Una de estas madrugadas me quité todos los disfraces, uno por uno.
Primero el de sabiondo, después el de indispensable, a seguir el de importante y luego el de prepotente.
Descansé un poco y continué.Le tocó el turno al disfraz de director y al de poeta y al de escritor, y por último al de capitalista y explotador.
Lleno de curiosidad y no menos temor me acerqué al espejo a mirarme, y lo primero que encontré frente a mí fue un gran dedo acusador que me apuntaba con cara de pocos amigos, pero lo que más me impactó fue comprobar que lo que sobró de mí era lo único que había olvidado que era.
Sí, por detrás del gran dedo que no paraba de acusarme sin palabras aparecía reflejada la imagen de un chico lleno de años por vivir, con una pelota de goma bajo el brazo, una honda en la mano, una sonrisa virgen en los ojos, un futuro brillante a sus pies, una esperanza enorme que no cabía en los bolsillos, la frente sin arrugas, el cuerpo sin heridas, la vida sin dolores.

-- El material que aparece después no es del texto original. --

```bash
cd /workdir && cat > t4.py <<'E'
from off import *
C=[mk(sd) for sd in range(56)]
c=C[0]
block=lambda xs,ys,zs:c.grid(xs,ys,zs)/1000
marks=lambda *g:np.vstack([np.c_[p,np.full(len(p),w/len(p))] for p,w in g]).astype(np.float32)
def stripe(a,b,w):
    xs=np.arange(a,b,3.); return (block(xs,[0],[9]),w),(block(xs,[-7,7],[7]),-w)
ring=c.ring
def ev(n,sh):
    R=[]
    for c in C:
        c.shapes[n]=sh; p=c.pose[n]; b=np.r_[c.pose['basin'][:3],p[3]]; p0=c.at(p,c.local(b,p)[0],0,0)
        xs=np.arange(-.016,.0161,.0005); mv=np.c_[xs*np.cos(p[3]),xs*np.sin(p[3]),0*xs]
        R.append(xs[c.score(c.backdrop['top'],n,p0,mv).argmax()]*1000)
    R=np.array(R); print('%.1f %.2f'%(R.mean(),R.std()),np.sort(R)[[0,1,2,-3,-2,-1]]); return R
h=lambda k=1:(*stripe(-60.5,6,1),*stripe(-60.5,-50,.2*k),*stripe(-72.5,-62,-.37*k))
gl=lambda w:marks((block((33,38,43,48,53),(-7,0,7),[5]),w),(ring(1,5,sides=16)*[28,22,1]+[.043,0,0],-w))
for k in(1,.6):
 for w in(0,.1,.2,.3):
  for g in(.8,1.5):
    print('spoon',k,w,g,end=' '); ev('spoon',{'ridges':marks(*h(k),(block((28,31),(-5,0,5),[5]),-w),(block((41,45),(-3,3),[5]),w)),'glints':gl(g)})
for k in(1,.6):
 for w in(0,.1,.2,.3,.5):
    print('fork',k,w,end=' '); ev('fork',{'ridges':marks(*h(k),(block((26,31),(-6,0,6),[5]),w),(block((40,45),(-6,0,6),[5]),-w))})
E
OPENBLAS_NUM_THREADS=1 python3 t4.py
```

Sí, fue eso lo que vi, hasta que de repente desperté, y al buscarme entre los pliegues de las horas nocturnas no pude encontrarme por más que lo intentara.
Ahora, cuando el día transformó la madrugada en un simple pretérito, sólo sé que no sé donde estoy y que apenas supongo quien soy, y por eso lo único que puedo y lo único que hago es empezar a buscarme.
Iniciaré la investigación en el espejo, y si allí no me encuentro iré hasta unos veinte años atrás, y si tampoco me hallo, entonces no tendré más remedio que sentarme sobre las horas que pasan y esperarme hasta que vuelva cuando vuelva y venga de donde venga.